3.3. A Graphical Explanation of CoMSIA/EDA and CoMFA Models

The structural features influencing the development of biological activity were visualized using the contour maps of the 3D-QSAR models [51], as shown in Figure 3, where the compound 22 structure was chosen as a reference. The green contours displayed in Figure 3A, contributing 80%, indicate the regions where bulky clusters can enhance the biological activity, while the yellow contours, contributing 20%, indicate the regions where bulky clusters decrease the activity. Moreover, 80% of favorable contribution of the electrostatic field is expressed by the blue contours, and 20% of unfavorable contribution of the electrostatic field is represented by the red contours, as illustrated in the Figure 3B. In addition, the magenta-colored contour maps with 80% contribution indicate the hydrogen bond acceptor field that reinforces the activity, while the red contours of 20% contribution indicate the disadvantaged region, as shown in Figure 3C. We have noted the absence of the hydrogen bond donor (HBD) field, as shown in Figure 3D, since the results presented in Table 2 confirm no impact of HBD in the COMSIA models; therefore, steric (A), electrostatic (B) and hydrogen bond acceptor (C) fields are the main factors that influenced the biological activity. Additionally, we observed a green contour in meta and para positions, especially for the isoxazole derivatives, indicating that the selection of the voluminous substitution group in this area is necessary to make the ligand more active. Moreover, we detected a blue contour in the same disubstituted aromatic cycle in the meta and para positions, which makes the molecule most active. We also discovered, in the reverse part of the template molecule, a very important magenta contour in the [Oxazol-2(3H)-one] group, explaining the high activity of the inhibitor.

3.4. ADMET in Silico Pharmacocinetics

Based on ifenprodil as an anti-hypertensive agent, with neuroprotective activity through its effects on N-Methyl-D-Aspartate (NMDA) receptors [17], we have tested the thirty-two molecules using BOILED-Egg as an accurate and reliable predictive model.

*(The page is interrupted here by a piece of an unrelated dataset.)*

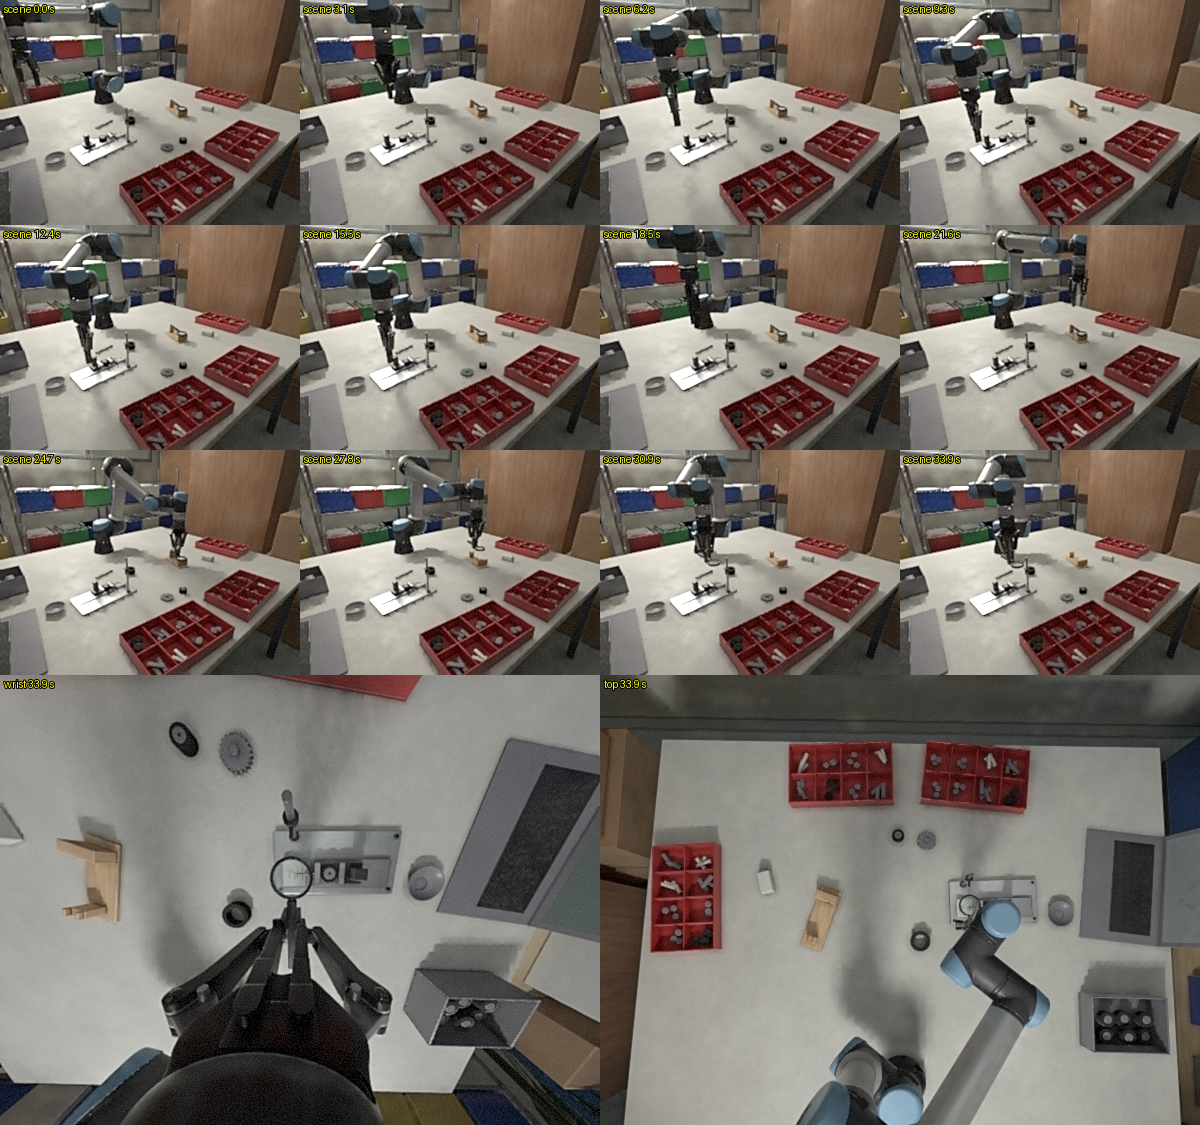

This model is strongly applicable in the context of medicinal chemistry and drug discovery, focused on the evolution of lipophilicity, defined by the logarithm of the partition coefficient between n-octanol and water solvents (LogP O/W) in the Y-axis, as a function of polarity, given by the topological polar surface area (TPSA) in the X-axis [52]. Figure 4 presents only the L1, L2 and L3 ligands that are part of the yellow Egan Egg, due to the fact that they have a TPSA inferior to 80 Å2; as such, they are the inhibitors with the greatest ability to cross the blood–brain barrier (BBB). In contrast, the other 29 molecules, which are part of the white egg zone, are most likely to be absorbed from the gastrointestinal tract [53]. Consequently L1, L2 and L3 inhibitors, as well as ifenprodil as a co-crystallized ligand, were further examined using adsorption, distribution, metabolism, excretion and toxicity (ADMET) pharmacokinetic parameters on the basis of Lipinski, Veber, Egan, Muegge and Ghose rules [33,54]. Compared to ifenprodil, the results successively presented in the Table 4 and Table 5 clearly illustrate that the three inhibitors respect the Lipinski thresholds, and satisfy the favorable violation numbers of Veber, Egan, Muegge and Ghose without exception. Moreover, they have efficient absorption at the level of human intestine (IAH over 89%), and a significant distribution, due to the fact that their volumes of distribution in humans are intended to be superior to −0.44 Log L/kg. At the blood–brain barrier (BBB), their permeabilities are significantly higher than −1 Log BB, except for the ligand L3. At the level of the central nervous system (CNS), they have permeabilities outside the (−2 to −3 Log PS) range, so they all access the central nervous system (CNS). In addition, they are all predicted to be inhibitors of the 1A2, 2C19 and 2C9 cytochromes; however, ifenprodil has been predicted to be an inhibitor of 1A2 and 2D6 cytochromes. Consequently, L1, L2 and L3 ligands are engineered as non-poisonous operators for the central nervous system (CNS), because of their high potential to cross the blood–brain barrier (BBB).

3.5. Molecular Docking

The results of molecular docking were concentrated on the transport protein of 3QEL.pdb connected to ifenprodil as a novel N-Methyl-D-Aspartate (NMDA) receptor antagonist that selectively inhibits receptors, including the NR2B subunit [55]. The crystal structure of this receptor was extracted from the protein data base (PDB) through the use of the X-ray diffraction process at a reasonable resolution equal to 2.6 Å [17,56]. Thus, the results of the intermolecular interactions established between L1, L2 and L3 ligands and the 3QEL encoded protein were compared to experimentally produced intermolecular interactions among the targeted protein and co-crystallized ligand (ifenprodil) thanks to the ProteinsPlus online server [57], which revealed that Phe176, Glu236 and Gln110 amino acids are the active locations of the targeted protein in its D-chain, as pictured in Figure 5.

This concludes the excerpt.